The Streets Of London – Part Eighty Four

Knightrider Street, EC4V

London is an ever-changing city and testament to that is Knightrider Street. Today it is a rather insignificant alley but in its prime was a major City thoroughfare. In its modern incarnation it runs parallel to Carter Lane to the north and Queen Victoria Street, running from Addle Hill in the west to Peter’s Hill in the east. Formerly, it was much longer, extending further east and, possibly, running into Queen Victoria Street, although this is far from certain, and marked the boundary between a number of City wards. How times have changed.

The street first appeared in documents as far back as 1322, where it appeared as Knyghtrdestrete. The inestimable antiquarian, John Stow, gave an explanation of how the name came about, in his 1598 Survey of London. According to Stow, it “was so called (as is supposed) of Knights well armed and mounted at the Tower Royall, ryding from thence through that street, west to Creede Lane, and so out at Ludgate towards Smithfield when they were there to turney, joust or otherwise to shew activities before the king and states of Realme.”

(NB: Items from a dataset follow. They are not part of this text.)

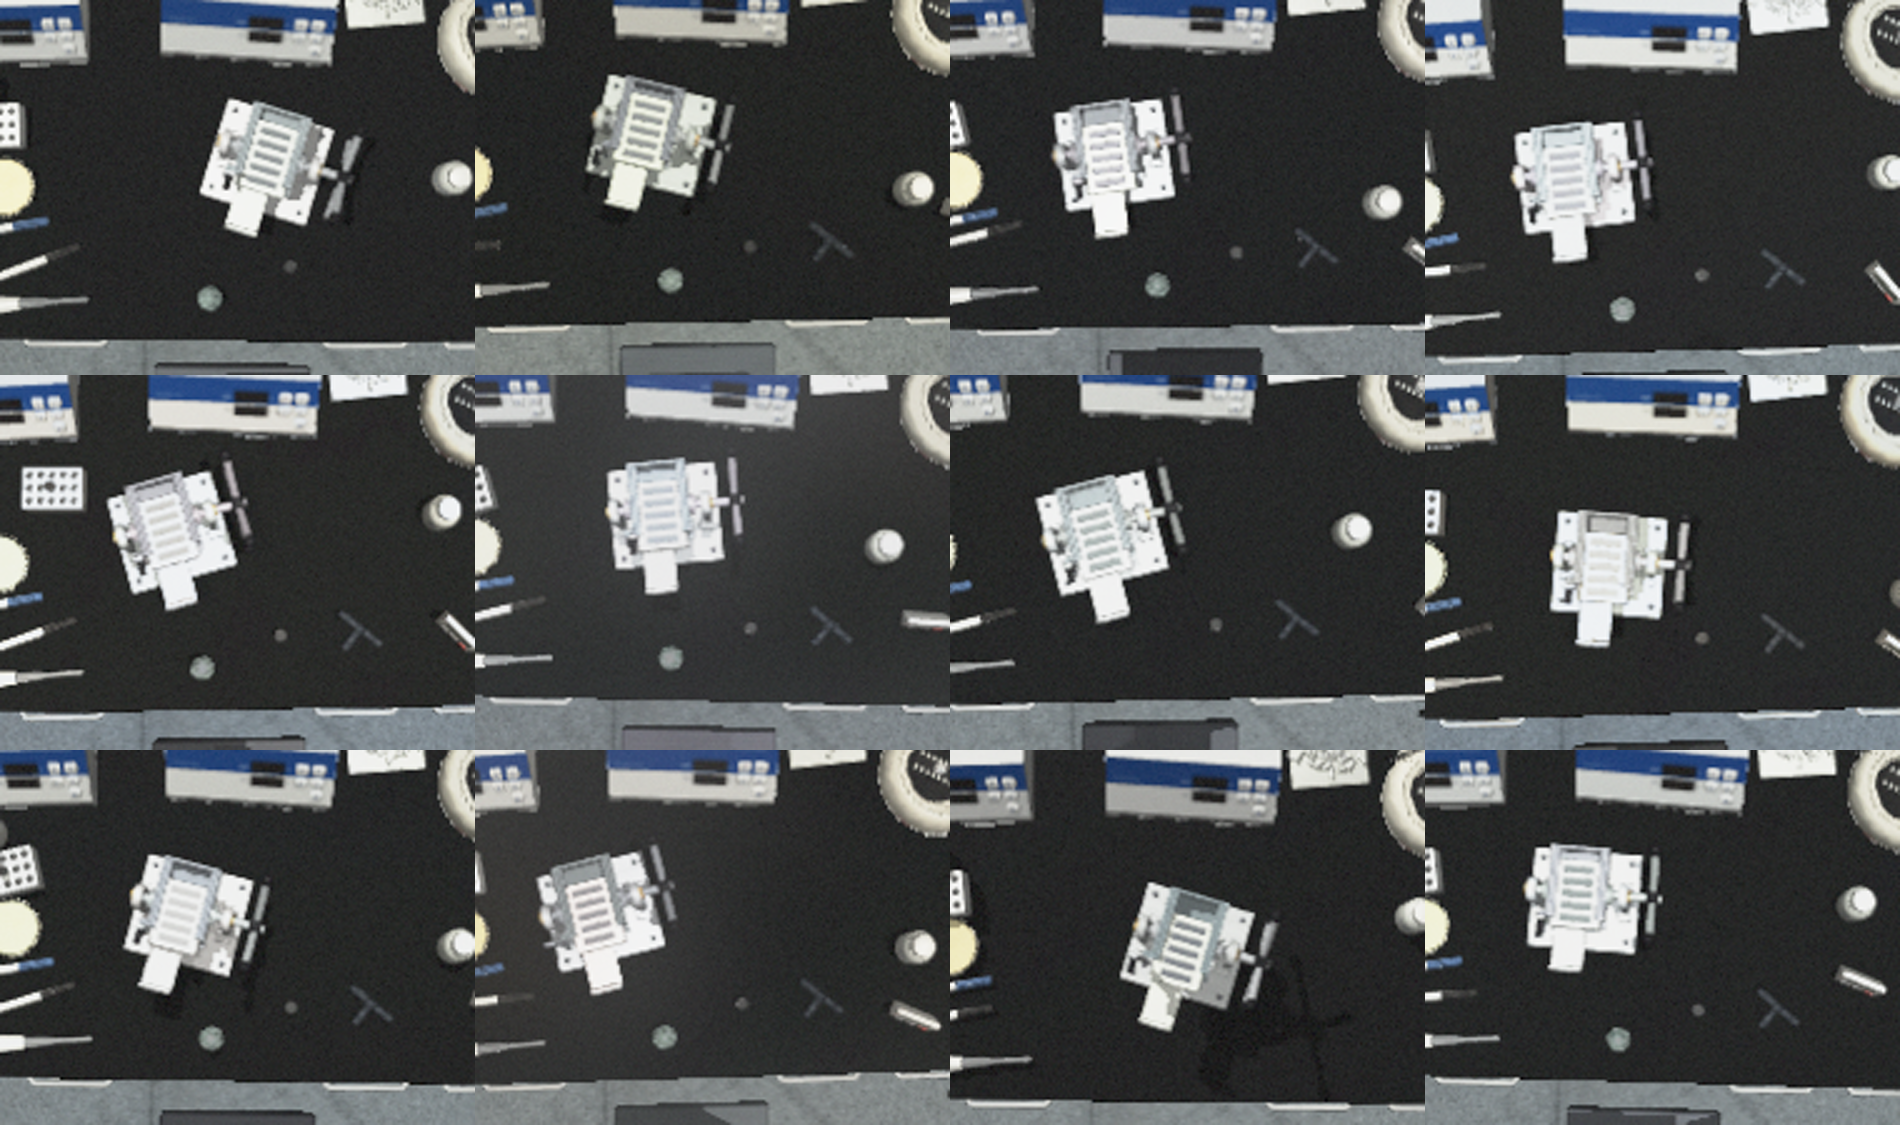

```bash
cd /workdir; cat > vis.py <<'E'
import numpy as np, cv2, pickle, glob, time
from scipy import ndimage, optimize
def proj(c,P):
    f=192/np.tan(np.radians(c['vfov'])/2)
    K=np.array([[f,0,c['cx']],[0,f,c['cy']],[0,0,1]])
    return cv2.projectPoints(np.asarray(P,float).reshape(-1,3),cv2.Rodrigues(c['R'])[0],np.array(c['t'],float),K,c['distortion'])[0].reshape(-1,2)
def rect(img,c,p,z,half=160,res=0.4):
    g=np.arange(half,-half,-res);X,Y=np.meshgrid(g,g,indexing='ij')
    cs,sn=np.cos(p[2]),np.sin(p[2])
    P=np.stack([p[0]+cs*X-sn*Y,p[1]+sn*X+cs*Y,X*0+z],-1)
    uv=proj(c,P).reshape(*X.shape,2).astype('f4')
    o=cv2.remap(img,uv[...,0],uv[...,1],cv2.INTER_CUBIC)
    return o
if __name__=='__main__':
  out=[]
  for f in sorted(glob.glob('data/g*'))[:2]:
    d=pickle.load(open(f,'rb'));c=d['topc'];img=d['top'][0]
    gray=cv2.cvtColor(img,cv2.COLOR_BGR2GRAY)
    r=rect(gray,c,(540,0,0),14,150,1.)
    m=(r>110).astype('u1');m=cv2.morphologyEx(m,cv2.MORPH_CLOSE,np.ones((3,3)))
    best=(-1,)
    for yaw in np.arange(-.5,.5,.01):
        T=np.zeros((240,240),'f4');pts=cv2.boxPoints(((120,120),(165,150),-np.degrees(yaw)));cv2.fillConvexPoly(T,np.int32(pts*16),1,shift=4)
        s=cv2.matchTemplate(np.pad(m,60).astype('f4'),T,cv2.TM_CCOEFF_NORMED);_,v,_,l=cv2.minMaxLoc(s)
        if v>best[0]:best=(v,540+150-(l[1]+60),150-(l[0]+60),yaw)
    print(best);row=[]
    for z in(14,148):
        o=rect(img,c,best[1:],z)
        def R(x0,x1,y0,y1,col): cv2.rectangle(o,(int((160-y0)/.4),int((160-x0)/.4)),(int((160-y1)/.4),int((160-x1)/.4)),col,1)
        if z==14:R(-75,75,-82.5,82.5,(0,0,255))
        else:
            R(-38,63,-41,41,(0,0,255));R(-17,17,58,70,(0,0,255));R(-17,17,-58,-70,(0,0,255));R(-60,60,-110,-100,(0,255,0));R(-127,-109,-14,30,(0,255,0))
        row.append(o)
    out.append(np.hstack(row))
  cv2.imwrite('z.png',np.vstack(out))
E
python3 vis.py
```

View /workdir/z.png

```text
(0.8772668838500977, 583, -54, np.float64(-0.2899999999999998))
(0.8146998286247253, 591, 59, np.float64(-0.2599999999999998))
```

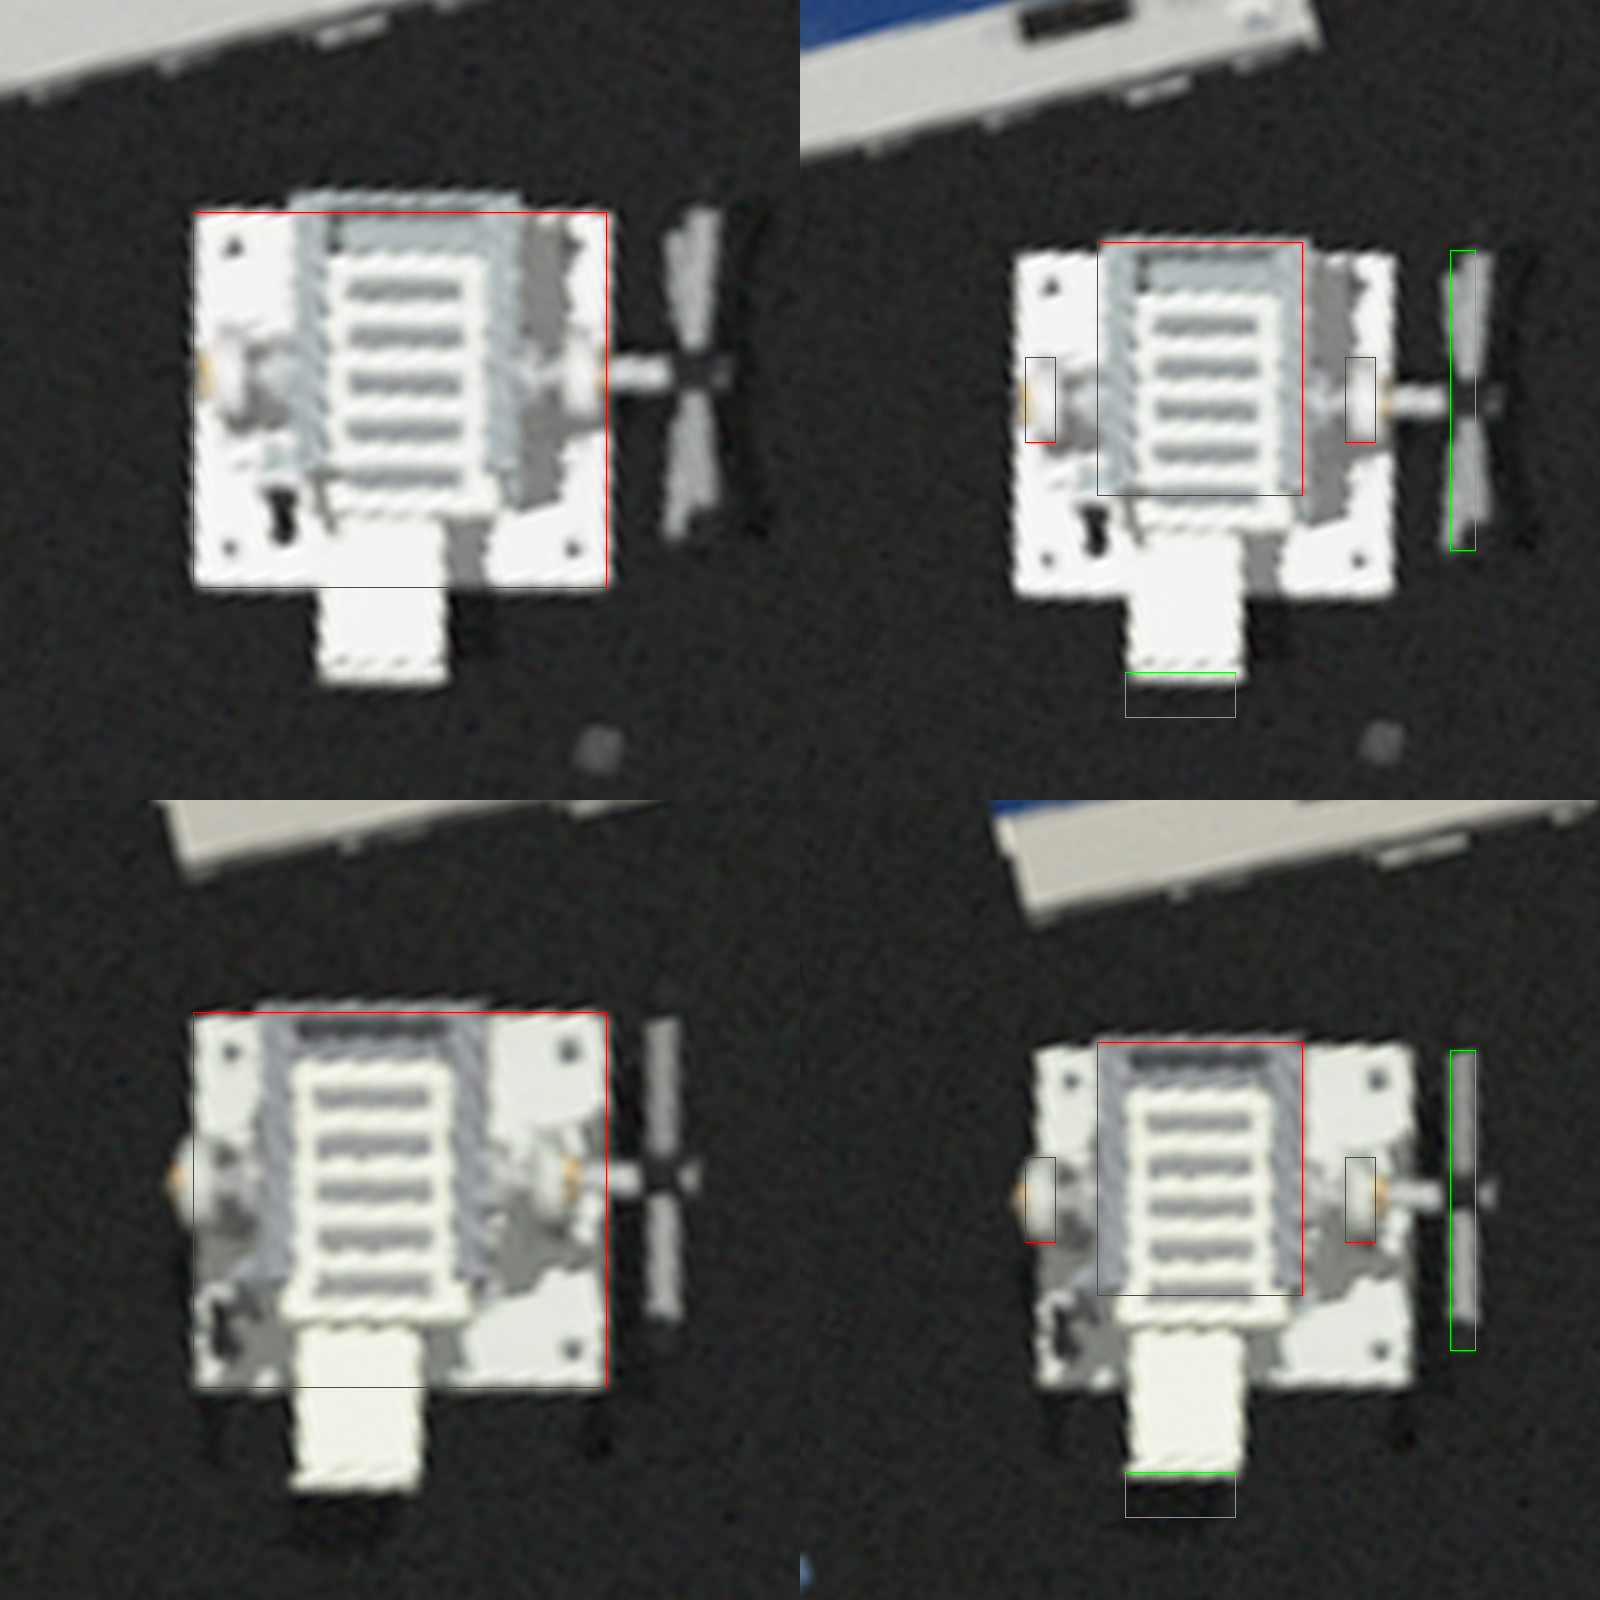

Others doubt the veracity of Stow’s explanation, charming as it is to imagine knights of the realm riding out in all their splendour for a session at the jousting lists. The problem is that knightrider didn’t exist as a word at the time. In Middle English rider was synonymous with a knight and, perhaps, the street was simply called Rider Street with Knight added as a prefix at a later date, when the association between rider and knight was blurred. Who knows?

The middle section of the street was known as Old Fish Street and at least from the 12th century there was a fish market, piscaria, there. This alone suggests that the thoroughfare, irrespective of its name, dated to that period, if not well before.

Visitors to the street will find, if they walk eastwards, crossing Godliman Street, on their left-hand side The Centre Page pub at no 29, previously the Horn Tavern until the name change in 2002. It has a name check in Pepys’ diaries, Samuel noting on April 13th 1663 “and so I called at the wardrobe on my way home and there spoke at the Horn Tavern with Mr Moore a word or two.” Guy Fawkes is also said to have met there, whilst plotting to blow up the Houses of Parliament, suggesting that it was well established before Pepys’ visit.

The pub was badly damaged during the Great Fire but was rebuilt, operating as a fashionable coffee-house, where the Free and Easy under the Rose Society, a form of Freemasons, met from 1758, as well as a tavern. It was here, according to Dickens’ Pickwick Papers, that Winkle, Snodgrass and Tupman sent out for “a bottle or two of very good wine” to sustain their leader during his sojourn in Fleet prison. It was damaged during the blitz but dusted itself down and got back into business. If you visit it these days you will find that there is a corner dedicated to David Hasselhoff, for obvious reasons.

Thomas Linacre lived in the Stone House on the street and it was there that he founded the College of Physicians on September 23rd 1518. Its powers to regulate physicians were extended to cover all of England, not just London, by Act of Parlaiment in 1523. Stow notes that a public lecture in what he termed as Chirugerie was given there every Wednesday and Friday, a custom which was instituted on 6th May 1584.

Stow also noted that from 1570 Doctors of “the Ciuill Law and Arches” kept quarters, known as Doctors’ Commons, and lodged on the street, probably where the BT Faraday building is today. The Commons were destroyed in the Great Fire but rebuilt shortly thereafter, before being demolished in 1867.

Time has not served this street well, methinks.